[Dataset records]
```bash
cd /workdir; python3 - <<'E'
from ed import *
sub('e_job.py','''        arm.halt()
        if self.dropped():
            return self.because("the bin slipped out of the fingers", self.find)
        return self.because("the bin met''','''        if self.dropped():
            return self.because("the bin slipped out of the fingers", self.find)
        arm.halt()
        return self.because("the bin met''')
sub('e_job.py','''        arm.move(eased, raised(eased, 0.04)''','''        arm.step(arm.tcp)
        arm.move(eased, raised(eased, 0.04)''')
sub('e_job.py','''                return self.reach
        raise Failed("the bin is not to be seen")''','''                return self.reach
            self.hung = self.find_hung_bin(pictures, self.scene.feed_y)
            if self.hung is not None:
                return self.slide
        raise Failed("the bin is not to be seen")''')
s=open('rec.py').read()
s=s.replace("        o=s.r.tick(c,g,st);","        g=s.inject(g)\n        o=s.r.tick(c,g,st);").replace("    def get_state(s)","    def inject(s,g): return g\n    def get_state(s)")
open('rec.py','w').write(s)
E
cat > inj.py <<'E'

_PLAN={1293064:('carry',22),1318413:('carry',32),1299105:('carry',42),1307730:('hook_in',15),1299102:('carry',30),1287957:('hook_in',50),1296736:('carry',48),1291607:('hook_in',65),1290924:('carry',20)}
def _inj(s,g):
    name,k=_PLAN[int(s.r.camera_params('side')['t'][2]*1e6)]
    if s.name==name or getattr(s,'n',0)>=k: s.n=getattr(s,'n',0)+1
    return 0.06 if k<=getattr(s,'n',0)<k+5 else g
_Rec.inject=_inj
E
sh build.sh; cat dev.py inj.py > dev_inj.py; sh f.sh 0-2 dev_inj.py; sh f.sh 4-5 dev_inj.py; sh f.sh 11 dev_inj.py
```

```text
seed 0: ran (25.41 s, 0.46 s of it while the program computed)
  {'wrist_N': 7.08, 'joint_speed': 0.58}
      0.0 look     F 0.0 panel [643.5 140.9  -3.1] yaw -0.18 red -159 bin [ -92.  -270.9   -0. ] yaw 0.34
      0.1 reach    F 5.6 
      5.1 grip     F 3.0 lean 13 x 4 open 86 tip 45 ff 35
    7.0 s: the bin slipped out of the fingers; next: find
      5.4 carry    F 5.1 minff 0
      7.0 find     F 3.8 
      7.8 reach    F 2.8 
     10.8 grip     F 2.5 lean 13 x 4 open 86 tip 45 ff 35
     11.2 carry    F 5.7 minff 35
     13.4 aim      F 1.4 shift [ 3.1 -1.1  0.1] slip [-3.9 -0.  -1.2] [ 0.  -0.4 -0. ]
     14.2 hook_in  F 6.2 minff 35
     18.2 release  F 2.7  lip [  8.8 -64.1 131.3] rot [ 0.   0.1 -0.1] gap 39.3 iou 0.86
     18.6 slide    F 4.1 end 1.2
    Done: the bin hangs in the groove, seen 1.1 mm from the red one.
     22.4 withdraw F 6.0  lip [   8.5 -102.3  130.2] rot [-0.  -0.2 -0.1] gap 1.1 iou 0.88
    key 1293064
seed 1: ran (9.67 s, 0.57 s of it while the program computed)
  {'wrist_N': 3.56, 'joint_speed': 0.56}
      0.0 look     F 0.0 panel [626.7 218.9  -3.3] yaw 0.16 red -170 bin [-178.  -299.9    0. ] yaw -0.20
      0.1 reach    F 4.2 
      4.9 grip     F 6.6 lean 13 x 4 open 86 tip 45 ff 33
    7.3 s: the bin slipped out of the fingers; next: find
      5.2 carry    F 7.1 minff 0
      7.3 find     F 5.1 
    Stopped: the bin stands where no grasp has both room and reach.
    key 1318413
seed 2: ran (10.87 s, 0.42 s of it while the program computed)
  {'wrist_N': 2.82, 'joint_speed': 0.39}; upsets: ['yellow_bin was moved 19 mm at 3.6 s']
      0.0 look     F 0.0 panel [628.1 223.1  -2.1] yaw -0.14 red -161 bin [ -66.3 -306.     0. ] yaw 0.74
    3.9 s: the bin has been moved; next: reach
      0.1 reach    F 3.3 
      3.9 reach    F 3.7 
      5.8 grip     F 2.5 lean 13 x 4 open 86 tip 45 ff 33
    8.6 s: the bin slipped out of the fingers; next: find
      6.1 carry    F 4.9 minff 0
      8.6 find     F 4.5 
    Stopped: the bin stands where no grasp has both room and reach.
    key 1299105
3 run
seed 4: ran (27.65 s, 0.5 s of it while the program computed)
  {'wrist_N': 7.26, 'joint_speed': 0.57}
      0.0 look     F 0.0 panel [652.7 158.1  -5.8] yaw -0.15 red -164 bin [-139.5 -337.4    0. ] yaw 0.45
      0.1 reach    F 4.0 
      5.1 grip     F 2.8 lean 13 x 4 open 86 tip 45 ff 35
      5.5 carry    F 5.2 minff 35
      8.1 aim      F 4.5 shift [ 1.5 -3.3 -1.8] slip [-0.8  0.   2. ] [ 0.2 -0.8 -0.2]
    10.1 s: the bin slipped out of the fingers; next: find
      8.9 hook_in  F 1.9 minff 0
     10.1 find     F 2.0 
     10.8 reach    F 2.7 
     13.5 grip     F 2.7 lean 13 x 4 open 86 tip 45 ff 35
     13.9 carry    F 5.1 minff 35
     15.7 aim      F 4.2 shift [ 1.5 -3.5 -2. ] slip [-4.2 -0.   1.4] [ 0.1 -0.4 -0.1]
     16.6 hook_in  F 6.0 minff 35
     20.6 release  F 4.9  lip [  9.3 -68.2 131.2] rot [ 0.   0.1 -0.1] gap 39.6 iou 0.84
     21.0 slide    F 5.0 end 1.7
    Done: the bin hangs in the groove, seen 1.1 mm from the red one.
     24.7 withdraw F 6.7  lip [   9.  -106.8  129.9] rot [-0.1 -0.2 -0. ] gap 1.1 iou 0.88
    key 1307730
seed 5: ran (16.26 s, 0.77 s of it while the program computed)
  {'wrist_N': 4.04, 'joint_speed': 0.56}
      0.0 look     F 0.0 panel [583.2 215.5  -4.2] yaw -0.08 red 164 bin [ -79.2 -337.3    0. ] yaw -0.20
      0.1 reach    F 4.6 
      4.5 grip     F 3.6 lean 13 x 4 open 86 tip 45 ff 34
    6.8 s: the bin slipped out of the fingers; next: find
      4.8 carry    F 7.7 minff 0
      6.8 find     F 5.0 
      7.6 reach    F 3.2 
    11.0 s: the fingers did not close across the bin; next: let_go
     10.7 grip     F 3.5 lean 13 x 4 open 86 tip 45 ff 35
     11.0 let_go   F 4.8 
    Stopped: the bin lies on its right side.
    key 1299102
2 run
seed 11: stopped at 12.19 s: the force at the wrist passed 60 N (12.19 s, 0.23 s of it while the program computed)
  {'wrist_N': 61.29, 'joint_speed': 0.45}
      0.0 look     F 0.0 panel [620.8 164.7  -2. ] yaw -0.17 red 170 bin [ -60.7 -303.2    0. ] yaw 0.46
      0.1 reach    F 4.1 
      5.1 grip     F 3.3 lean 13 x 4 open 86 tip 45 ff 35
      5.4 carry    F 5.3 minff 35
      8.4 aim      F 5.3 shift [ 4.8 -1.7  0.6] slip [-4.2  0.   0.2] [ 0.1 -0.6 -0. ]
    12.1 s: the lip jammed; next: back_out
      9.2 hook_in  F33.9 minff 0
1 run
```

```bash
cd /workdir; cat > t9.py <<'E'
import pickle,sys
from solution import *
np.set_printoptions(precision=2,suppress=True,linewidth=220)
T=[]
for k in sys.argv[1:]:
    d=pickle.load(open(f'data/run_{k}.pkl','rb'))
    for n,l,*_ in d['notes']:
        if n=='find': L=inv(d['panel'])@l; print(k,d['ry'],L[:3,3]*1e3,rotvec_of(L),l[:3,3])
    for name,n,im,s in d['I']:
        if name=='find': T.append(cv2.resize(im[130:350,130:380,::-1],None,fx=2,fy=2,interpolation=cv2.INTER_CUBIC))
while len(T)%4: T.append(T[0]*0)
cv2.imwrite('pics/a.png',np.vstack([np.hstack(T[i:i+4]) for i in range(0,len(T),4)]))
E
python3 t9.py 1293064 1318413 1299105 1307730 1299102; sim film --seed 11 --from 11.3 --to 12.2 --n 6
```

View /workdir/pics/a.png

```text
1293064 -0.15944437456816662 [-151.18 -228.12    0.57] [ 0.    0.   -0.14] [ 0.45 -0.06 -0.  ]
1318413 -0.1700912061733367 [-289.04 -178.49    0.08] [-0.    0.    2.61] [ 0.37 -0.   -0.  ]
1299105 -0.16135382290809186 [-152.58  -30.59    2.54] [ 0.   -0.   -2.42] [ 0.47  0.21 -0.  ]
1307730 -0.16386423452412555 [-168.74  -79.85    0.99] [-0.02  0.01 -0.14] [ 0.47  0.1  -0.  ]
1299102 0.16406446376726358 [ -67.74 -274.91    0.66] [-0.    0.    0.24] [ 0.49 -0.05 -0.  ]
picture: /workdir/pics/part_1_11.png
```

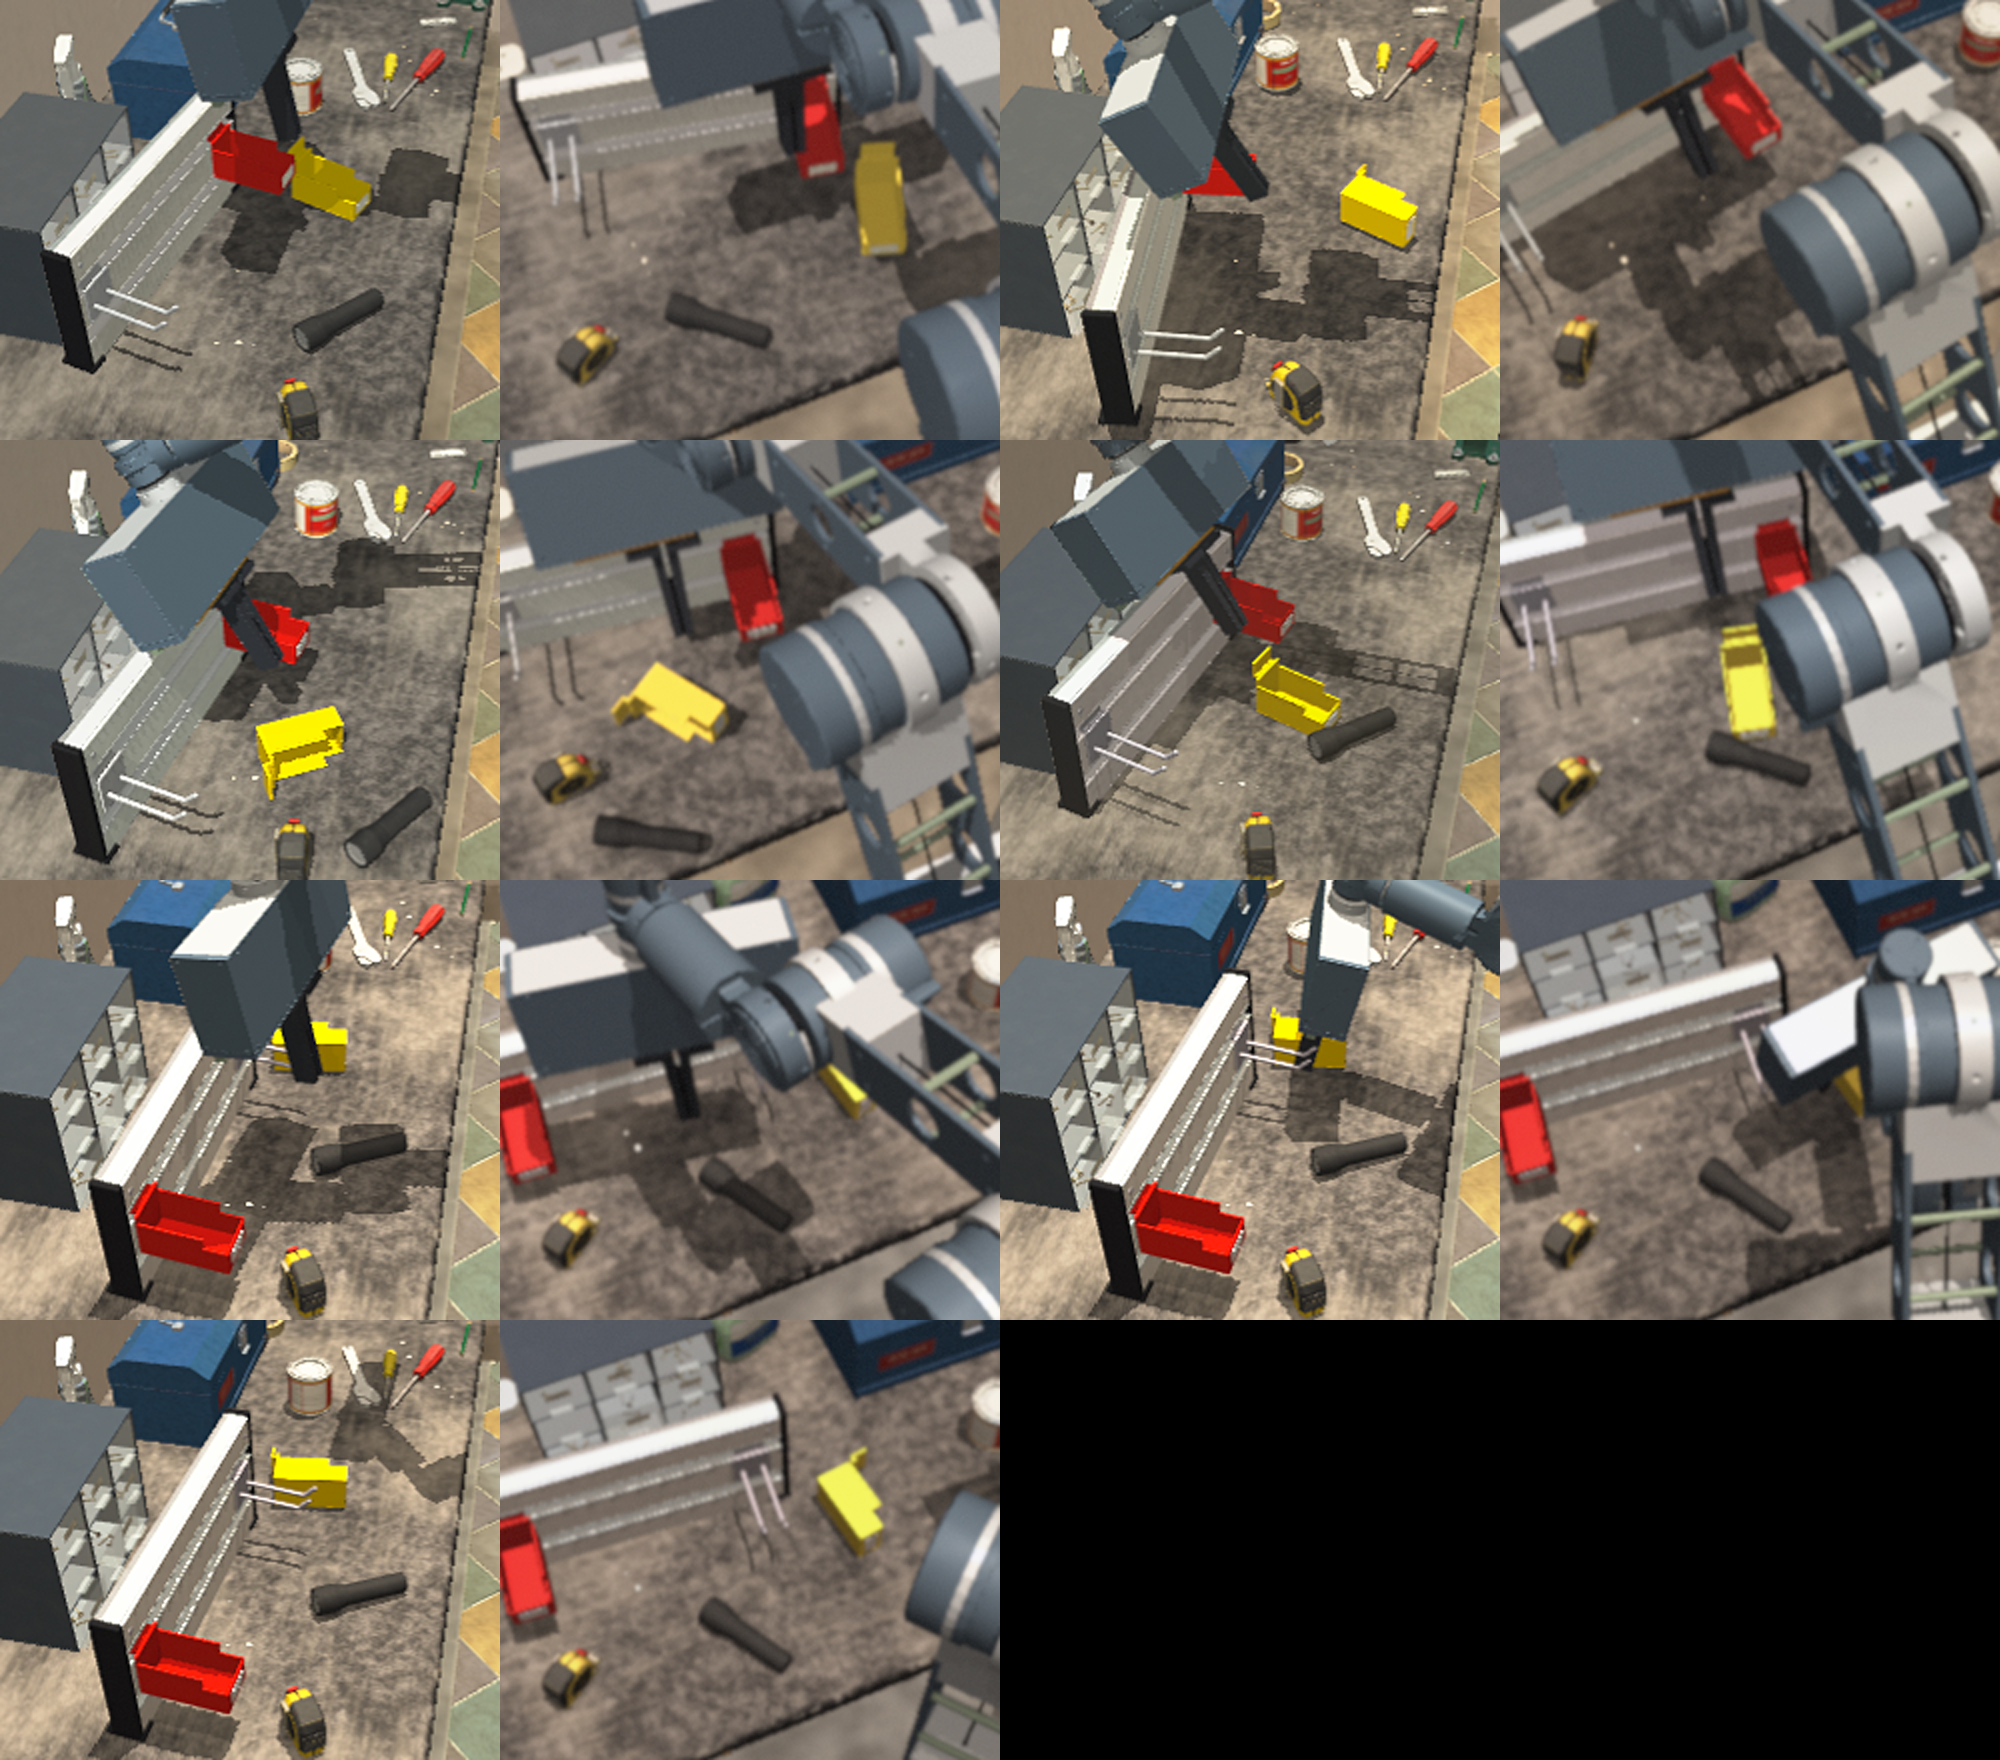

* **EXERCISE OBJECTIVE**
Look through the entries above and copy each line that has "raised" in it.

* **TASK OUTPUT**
sub('e_job.py','''        arm.move(eased, raised(eased, 0.04)''','''        arm.step(arm.tcp)
        arm.move(eased, raised(eased, 0.04)''')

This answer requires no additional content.